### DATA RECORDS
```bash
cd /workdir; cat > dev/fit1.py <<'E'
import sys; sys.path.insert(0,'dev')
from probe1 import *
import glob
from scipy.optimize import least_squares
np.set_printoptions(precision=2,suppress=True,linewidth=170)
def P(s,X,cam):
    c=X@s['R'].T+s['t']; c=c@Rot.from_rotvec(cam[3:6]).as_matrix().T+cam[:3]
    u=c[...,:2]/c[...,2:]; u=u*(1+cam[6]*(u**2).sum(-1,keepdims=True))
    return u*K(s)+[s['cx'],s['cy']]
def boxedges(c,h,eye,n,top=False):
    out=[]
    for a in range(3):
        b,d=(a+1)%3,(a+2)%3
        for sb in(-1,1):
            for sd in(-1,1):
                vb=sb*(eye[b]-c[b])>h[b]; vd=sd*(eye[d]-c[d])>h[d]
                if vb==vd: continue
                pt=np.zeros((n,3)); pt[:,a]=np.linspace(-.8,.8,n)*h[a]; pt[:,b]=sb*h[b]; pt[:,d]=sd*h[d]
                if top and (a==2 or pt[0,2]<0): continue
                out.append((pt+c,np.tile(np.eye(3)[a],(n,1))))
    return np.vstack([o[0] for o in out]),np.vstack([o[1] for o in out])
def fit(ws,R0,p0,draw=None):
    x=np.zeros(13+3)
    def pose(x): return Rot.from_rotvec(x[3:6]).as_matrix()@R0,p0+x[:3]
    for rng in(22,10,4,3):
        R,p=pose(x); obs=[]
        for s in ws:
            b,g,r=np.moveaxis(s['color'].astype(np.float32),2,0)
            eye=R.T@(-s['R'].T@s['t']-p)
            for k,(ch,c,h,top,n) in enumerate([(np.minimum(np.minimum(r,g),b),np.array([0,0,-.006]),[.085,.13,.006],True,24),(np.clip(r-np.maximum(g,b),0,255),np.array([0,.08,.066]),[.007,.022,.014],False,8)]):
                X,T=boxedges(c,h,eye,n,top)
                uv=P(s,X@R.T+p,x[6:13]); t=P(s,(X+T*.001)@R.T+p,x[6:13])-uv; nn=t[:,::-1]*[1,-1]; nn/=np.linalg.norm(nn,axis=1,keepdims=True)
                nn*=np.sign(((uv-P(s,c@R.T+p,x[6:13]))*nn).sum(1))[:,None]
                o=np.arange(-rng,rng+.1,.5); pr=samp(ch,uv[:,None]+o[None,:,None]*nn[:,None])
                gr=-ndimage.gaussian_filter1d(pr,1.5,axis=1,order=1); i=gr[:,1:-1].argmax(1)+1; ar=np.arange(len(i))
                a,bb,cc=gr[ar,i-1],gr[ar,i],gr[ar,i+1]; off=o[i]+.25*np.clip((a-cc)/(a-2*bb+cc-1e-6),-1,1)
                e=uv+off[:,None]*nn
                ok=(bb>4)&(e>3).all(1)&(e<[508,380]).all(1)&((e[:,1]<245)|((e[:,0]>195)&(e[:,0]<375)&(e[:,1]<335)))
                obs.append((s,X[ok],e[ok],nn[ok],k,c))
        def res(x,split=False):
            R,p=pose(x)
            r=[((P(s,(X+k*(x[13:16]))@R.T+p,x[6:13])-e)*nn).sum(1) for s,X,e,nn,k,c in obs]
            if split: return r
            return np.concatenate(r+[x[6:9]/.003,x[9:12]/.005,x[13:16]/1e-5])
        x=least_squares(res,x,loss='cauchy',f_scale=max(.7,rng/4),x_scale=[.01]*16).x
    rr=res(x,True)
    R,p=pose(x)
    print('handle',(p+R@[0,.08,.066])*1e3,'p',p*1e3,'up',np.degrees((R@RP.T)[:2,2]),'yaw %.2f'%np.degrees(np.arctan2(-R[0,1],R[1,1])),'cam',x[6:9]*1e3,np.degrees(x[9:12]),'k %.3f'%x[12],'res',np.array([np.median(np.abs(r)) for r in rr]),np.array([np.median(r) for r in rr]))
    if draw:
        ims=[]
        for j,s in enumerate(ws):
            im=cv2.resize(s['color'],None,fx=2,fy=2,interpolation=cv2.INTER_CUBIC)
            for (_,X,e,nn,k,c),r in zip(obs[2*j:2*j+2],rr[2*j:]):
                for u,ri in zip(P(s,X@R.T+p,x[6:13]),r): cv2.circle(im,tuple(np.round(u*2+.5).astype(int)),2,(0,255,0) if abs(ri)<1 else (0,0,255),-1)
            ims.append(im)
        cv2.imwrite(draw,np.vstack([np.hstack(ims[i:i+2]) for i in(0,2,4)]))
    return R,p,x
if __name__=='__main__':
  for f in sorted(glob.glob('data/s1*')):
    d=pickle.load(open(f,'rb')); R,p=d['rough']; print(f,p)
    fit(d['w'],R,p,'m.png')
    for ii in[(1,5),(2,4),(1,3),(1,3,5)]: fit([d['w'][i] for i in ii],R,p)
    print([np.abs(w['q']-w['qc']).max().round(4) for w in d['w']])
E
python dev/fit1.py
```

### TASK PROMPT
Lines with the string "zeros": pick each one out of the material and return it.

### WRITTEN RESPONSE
                pt=np.zeros((n,3)); pt[:,a]=np.linspace(-.8,.8,n)*h[a]; pt[:,b]=sb*h[b]; pt[:,d]=sd*h[d]
    x=np.zeros(13+3)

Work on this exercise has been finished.